性教育を「必修」にしたフィンランドはどうなった? 日本との大きな差
中絶も性感染症も減少 正しい知識が自分を守る
-フィンランドで行われている性教育は?
「1970年に法律で必修となった。今では性の多様性に加え、シングルマザーや男性同士のカップルといった家族の多様さ、家庭内の男女平等などを、未就学児の段階から学ぶ。生殖のしくみや性交は主に中学校段階で教わるが、中学入学前でも『赤ちゃんはどうやってできるの』と聞かれれば、子どもの年齢に合った表現で教える。性教育で性交を教えることは避けられず、何歳まで教えてはいけないという決まりはない」
-積極的に教えるメリットは何か。
「正しい知識がなければ、子どもたちは性暴力やクラミジアなど性感染症、望まない妊娠などから自分を守れない。データにも表れている。90年代に経費節減のため性教育が選択科目にされ、あまり実施されない時期があった。すると、それまで減少していた10代の人工中絶数が上昇に転じたが、2000年代に再び必修化されると再び減った。性感染症も同じ傾向で、性教育アイキャッチ画像を設定の軽視は子どもたちに良い影響を与えないことが分かる」
日本の学習指導要領は「変えるべきだ」
-日本は学習指導要領で中学校では性交や避妊を教えないと定めており、足立区の授業が問題になった。

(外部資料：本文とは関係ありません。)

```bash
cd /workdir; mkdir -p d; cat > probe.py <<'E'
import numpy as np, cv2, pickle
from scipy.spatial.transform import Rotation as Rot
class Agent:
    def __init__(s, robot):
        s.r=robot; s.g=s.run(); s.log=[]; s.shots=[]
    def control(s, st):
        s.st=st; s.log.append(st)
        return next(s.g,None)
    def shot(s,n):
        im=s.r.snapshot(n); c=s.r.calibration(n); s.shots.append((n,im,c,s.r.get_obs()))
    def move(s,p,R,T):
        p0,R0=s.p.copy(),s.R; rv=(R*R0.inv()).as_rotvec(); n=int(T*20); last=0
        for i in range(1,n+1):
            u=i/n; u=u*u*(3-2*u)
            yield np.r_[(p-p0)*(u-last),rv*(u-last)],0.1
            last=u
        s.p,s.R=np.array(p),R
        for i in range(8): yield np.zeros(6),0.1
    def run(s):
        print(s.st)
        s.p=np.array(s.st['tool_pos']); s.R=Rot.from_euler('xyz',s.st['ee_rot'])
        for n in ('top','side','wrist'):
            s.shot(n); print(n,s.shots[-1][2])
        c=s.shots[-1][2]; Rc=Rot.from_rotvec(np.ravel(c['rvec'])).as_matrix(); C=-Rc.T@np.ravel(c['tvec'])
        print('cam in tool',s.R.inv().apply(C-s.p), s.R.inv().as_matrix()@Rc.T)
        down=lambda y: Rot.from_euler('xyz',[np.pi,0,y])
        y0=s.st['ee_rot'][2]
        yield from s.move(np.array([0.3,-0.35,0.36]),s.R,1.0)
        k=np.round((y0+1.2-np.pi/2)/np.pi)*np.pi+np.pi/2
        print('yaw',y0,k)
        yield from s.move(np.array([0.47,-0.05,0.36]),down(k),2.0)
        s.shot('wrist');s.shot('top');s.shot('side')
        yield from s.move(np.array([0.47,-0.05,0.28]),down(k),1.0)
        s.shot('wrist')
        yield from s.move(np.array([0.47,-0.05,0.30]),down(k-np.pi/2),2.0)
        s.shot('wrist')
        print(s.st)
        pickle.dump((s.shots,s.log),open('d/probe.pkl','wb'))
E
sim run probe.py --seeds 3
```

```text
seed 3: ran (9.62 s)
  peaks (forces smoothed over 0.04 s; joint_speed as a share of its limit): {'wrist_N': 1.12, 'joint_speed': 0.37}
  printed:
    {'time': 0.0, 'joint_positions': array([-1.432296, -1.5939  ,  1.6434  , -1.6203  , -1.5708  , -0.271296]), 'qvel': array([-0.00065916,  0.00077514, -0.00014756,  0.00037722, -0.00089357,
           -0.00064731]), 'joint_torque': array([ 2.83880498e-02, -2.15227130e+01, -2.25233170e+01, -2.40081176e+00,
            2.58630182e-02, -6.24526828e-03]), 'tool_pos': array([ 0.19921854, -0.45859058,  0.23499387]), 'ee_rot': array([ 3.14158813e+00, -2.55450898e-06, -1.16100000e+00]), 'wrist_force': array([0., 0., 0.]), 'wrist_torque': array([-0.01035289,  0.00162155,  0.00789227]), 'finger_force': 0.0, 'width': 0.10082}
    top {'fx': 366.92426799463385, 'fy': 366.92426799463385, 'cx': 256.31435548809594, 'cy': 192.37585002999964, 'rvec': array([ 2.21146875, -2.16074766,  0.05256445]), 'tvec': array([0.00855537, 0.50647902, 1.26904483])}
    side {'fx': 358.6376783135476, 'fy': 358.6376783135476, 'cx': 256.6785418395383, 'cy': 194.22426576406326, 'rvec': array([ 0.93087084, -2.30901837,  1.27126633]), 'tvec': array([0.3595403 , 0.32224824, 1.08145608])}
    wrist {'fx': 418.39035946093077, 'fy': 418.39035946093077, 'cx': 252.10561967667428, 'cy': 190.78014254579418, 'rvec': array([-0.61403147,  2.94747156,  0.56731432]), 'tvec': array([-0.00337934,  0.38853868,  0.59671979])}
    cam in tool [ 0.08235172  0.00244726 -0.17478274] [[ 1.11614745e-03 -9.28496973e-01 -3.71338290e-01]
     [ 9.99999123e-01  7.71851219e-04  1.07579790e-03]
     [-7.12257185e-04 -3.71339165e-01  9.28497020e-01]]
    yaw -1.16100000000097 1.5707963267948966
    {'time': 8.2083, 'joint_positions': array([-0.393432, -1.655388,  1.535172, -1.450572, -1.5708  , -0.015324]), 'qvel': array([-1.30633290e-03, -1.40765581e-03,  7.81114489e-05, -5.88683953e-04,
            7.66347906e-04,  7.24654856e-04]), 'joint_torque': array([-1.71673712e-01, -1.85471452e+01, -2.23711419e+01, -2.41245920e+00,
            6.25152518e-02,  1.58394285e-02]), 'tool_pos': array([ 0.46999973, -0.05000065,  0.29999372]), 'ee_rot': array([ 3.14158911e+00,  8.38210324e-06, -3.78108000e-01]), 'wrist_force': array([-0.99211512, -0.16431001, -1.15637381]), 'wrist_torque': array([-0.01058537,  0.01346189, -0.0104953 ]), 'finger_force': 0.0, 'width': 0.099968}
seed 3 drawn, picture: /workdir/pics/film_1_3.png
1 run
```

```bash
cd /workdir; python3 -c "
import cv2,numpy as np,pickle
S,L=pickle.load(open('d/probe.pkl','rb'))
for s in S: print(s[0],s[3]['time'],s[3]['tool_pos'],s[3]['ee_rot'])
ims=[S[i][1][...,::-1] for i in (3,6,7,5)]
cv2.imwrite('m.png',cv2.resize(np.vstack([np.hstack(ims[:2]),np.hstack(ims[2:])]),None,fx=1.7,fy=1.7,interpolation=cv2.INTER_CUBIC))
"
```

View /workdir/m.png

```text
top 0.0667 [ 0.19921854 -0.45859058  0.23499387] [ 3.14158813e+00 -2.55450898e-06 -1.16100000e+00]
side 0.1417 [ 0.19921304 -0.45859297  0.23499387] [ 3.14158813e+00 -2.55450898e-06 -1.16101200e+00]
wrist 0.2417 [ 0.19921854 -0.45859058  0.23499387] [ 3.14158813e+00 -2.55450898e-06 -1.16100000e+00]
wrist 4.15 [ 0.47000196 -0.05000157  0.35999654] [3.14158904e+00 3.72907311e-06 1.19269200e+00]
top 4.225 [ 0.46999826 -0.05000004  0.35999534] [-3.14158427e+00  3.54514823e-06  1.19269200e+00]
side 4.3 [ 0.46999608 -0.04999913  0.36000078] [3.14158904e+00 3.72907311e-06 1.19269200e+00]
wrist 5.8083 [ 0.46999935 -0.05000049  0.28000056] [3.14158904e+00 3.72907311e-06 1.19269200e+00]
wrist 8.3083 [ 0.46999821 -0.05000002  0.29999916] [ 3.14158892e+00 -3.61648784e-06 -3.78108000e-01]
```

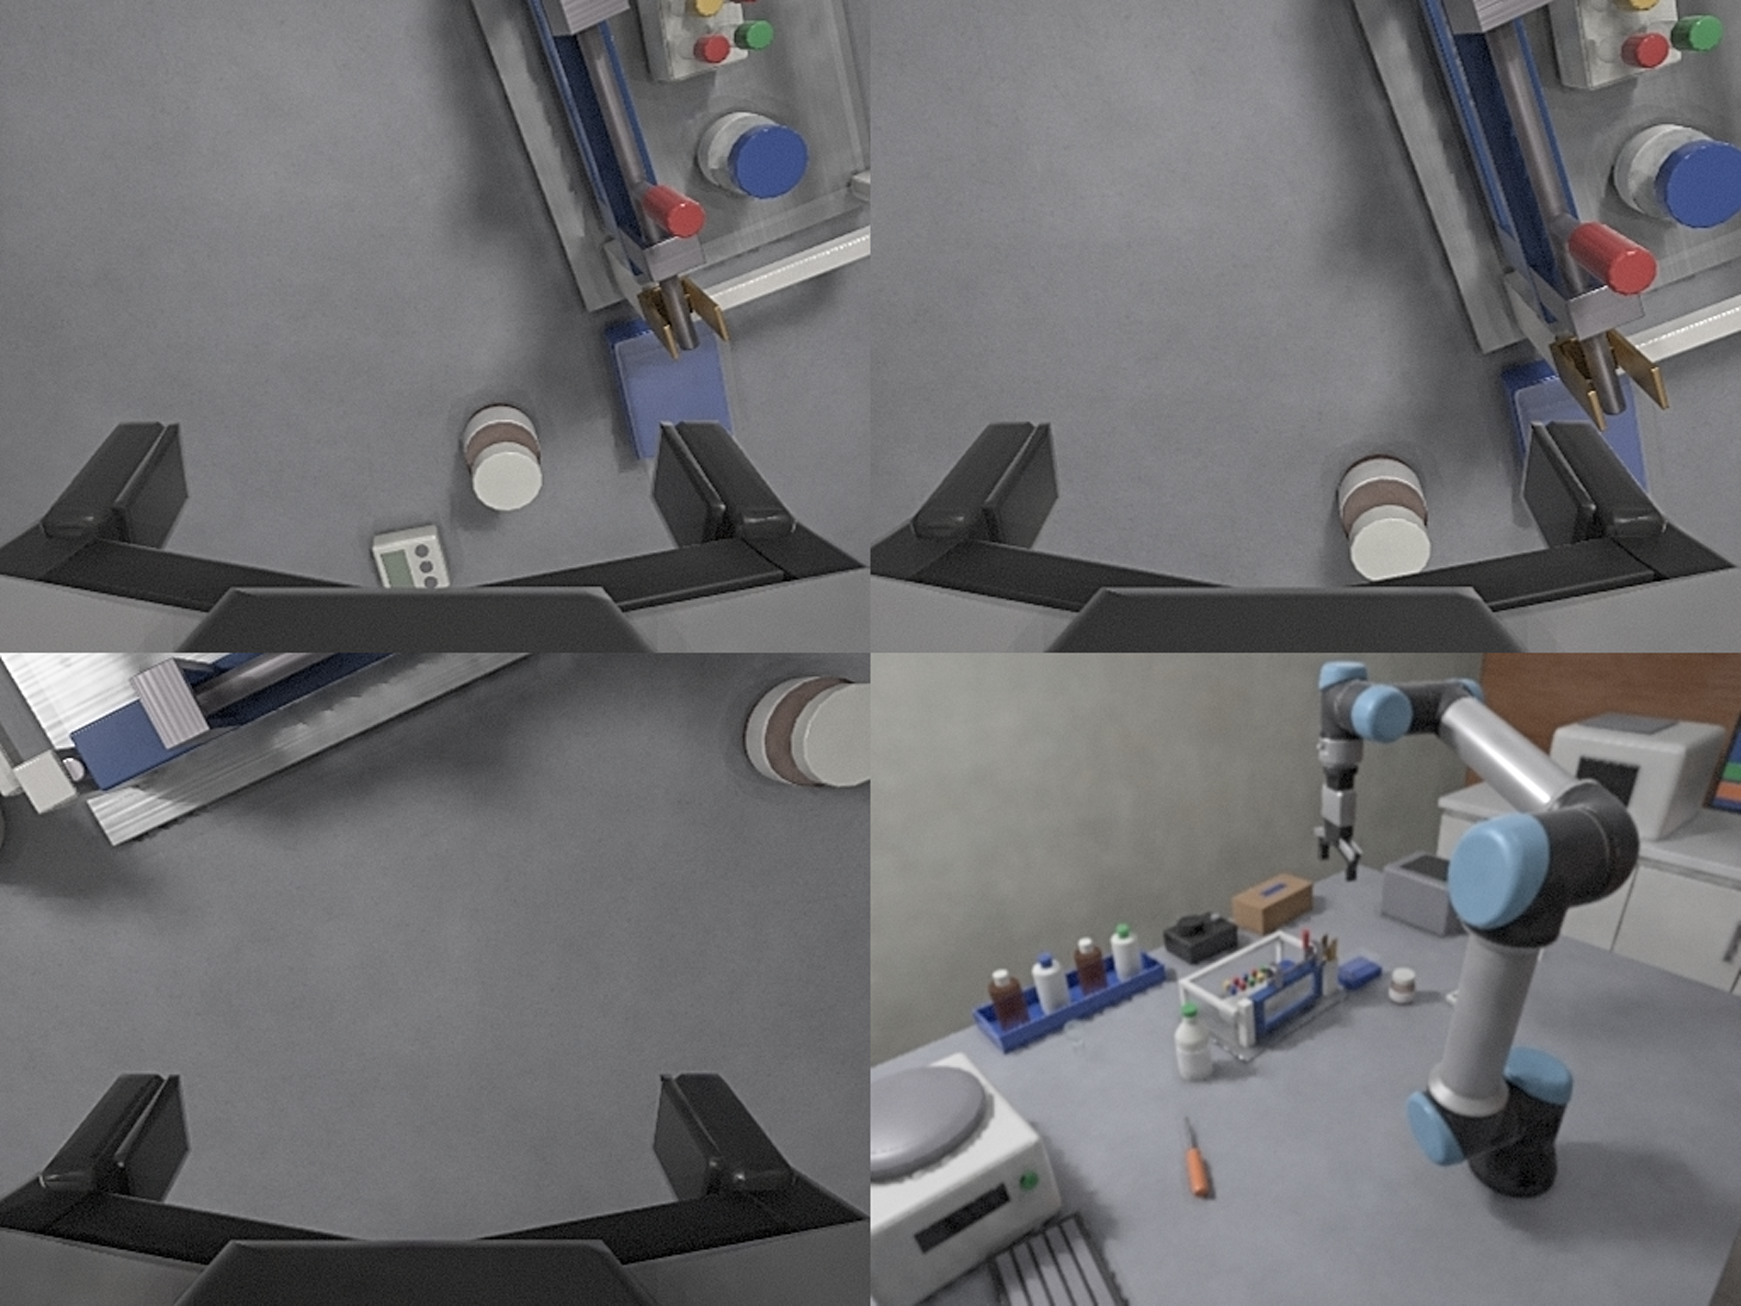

「性教育を行うと子どもの性行動が早まると考えているのなら、全く逆だ。子どもは純真無垢(むく)で何も知らない存在ではなく、インターネットや友人からの情報でポルノに触れている。学校で正しく教えなければ、誤った知識で性体験を急いだり、自分やパートナーを傷つけることもある。性行動が盛んになる年齢の前に正しい教育が必要。学習指導要領は変えるべきだ」
-日本では性教育がタブー視される。フィンランドはどう乗り越えたのか。
「国民の約7割がキリスト教徒で、教会は最初、性教育に対警戒していたが今は積極的に教えている。60年代から社会福祉国家としての制度が定着し、民主主義や平等への意識が高まったことが大きい。性教育は男女平等や人権、人の多様性を教えることにつながり、必要だと理解されるようになった。子どもたちは性について知る権利があり、性教育はあらゆる人々の幸せや安全、健康のためになる」
足立区立中学校の性教育授業に対する介入問題
足立区立中が3月に人権教育として行った3年生の性教育の授業について、古賀俊昭都議(自民)は都議会文教委員会で、校名や教員名を挙げた上で「発達段階を無視していて不適切だ」と批判。都教委も学習指導要領にない「性交」や「人工妊娠中絶」という言葉を使ったのは問題という見解を示した。性教育を実践する教職員や大学教授らは「教育への不当介入」だと抗議している。
ユッカ・レヘトネン
1964年生まれ。ヘルシンキ大学の専任講師でジェンダー学の上級研究員。性の平等や多様性を研究テーマとし、教材開発や実態調査を行っている。性的少数者の人権擁護に関する非政府組織(NGO)でも活躍。